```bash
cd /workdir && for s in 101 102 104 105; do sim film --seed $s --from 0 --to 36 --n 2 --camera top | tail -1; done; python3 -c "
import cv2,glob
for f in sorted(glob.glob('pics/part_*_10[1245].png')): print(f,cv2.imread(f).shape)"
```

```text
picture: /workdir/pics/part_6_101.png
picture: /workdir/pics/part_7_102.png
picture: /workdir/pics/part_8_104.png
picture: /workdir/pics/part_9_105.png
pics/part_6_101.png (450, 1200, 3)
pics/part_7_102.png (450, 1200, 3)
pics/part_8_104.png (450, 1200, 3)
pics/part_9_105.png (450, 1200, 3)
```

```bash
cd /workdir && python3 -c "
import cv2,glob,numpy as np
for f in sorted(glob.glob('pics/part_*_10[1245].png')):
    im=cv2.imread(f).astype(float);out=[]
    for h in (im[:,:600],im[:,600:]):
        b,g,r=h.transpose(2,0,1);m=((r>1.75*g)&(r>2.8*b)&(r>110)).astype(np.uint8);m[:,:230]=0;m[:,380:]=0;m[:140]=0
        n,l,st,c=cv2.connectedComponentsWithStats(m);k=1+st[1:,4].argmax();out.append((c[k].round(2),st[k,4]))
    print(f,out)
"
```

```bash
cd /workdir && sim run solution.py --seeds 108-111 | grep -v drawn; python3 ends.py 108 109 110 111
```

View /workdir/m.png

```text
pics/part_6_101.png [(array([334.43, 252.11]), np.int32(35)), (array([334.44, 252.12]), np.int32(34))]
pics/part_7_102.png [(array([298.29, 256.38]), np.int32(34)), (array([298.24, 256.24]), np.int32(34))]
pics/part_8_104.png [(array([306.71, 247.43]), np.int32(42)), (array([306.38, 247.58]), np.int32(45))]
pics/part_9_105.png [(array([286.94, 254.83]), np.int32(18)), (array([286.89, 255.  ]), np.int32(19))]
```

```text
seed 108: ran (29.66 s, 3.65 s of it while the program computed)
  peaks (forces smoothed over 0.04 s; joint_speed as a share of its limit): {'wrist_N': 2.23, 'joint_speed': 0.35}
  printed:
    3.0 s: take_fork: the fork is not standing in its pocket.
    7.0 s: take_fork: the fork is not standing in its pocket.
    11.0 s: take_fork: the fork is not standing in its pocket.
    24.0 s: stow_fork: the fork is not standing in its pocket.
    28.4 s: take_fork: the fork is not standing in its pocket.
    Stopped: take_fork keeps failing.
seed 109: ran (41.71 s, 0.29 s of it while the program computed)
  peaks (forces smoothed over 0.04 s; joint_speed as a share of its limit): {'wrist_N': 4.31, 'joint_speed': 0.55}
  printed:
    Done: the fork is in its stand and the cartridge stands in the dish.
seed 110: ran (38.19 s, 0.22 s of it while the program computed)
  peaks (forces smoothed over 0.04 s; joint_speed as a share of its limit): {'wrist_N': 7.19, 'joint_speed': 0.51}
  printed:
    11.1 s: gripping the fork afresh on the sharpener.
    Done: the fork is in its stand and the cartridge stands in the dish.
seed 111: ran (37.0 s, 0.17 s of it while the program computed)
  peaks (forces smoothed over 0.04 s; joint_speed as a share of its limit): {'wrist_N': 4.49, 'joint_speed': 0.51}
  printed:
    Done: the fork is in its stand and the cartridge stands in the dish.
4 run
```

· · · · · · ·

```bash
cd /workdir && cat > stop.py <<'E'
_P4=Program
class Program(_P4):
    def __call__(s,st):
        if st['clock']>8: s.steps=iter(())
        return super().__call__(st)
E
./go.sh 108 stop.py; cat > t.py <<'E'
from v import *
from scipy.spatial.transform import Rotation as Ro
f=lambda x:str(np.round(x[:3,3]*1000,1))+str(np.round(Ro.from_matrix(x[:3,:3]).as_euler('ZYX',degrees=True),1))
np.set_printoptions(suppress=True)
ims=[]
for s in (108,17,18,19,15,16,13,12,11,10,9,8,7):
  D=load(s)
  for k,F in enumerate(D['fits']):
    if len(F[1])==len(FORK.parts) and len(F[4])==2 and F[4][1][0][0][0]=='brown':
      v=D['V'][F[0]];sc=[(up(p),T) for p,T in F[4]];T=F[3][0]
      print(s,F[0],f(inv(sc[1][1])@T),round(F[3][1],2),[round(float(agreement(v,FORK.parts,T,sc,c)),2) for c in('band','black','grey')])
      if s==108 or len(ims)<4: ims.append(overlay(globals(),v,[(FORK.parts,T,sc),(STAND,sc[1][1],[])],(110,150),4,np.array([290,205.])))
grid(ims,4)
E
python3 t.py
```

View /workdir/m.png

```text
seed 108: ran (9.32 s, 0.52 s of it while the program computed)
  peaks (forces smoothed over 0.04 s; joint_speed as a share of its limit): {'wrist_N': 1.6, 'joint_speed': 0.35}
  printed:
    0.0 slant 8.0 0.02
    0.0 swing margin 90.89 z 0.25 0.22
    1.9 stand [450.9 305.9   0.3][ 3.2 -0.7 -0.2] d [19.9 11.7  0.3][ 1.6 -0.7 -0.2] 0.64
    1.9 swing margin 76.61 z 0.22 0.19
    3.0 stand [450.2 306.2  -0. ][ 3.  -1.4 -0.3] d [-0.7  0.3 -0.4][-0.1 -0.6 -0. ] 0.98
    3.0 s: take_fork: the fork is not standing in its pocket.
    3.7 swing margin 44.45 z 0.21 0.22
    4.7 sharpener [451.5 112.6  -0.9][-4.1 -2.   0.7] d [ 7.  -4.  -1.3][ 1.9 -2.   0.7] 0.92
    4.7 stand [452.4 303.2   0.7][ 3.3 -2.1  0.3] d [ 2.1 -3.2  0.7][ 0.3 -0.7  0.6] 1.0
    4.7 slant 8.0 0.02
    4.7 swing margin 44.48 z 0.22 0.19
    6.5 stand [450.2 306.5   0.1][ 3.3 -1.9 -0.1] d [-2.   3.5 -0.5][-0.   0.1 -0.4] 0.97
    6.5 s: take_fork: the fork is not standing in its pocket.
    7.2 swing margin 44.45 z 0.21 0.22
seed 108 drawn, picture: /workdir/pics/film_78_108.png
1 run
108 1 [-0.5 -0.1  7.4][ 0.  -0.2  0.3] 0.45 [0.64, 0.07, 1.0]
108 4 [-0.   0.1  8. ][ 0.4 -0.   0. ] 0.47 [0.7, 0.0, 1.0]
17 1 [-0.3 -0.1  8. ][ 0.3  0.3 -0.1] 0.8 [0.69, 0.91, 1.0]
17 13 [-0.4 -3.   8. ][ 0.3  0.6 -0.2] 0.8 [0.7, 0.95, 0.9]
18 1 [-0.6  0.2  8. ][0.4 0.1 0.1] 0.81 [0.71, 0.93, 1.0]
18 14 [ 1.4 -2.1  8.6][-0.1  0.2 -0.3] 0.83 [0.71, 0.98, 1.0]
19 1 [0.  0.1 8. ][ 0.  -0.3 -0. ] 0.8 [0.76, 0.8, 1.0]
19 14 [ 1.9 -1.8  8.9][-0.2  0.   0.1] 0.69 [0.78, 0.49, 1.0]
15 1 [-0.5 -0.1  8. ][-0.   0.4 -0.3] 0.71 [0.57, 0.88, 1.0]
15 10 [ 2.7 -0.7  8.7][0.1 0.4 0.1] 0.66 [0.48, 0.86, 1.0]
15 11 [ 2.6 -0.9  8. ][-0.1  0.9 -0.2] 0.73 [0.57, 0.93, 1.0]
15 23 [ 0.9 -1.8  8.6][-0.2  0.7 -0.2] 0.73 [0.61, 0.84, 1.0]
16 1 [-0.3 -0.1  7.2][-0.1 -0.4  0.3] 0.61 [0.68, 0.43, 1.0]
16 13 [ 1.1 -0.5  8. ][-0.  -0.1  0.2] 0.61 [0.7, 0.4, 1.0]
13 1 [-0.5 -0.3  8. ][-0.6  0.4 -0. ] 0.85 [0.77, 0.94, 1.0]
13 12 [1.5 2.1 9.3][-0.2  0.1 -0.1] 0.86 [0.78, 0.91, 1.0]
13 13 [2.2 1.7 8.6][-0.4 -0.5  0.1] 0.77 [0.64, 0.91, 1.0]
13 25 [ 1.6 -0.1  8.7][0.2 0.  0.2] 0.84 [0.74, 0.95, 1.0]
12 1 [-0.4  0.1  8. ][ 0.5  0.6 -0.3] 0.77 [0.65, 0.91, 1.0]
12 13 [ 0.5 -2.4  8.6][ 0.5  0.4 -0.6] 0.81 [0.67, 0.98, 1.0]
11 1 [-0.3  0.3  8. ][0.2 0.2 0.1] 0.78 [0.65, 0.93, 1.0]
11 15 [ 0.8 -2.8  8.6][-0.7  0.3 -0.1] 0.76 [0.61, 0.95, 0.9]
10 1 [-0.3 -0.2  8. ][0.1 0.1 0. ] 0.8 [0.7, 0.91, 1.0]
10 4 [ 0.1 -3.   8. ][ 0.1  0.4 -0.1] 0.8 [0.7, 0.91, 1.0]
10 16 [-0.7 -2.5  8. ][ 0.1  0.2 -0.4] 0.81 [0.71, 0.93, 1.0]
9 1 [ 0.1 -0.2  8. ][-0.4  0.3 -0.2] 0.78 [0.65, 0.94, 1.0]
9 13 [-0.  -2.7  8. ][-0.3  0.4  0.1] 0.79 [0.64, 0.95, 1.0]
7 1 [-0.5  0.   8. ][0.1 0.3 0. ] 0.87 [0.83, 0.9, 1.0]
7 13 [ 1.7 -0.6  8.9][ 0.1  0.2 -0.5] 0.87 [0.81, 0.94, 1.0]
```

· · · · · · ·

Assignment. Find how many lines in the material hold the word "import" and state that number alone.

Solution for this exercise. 4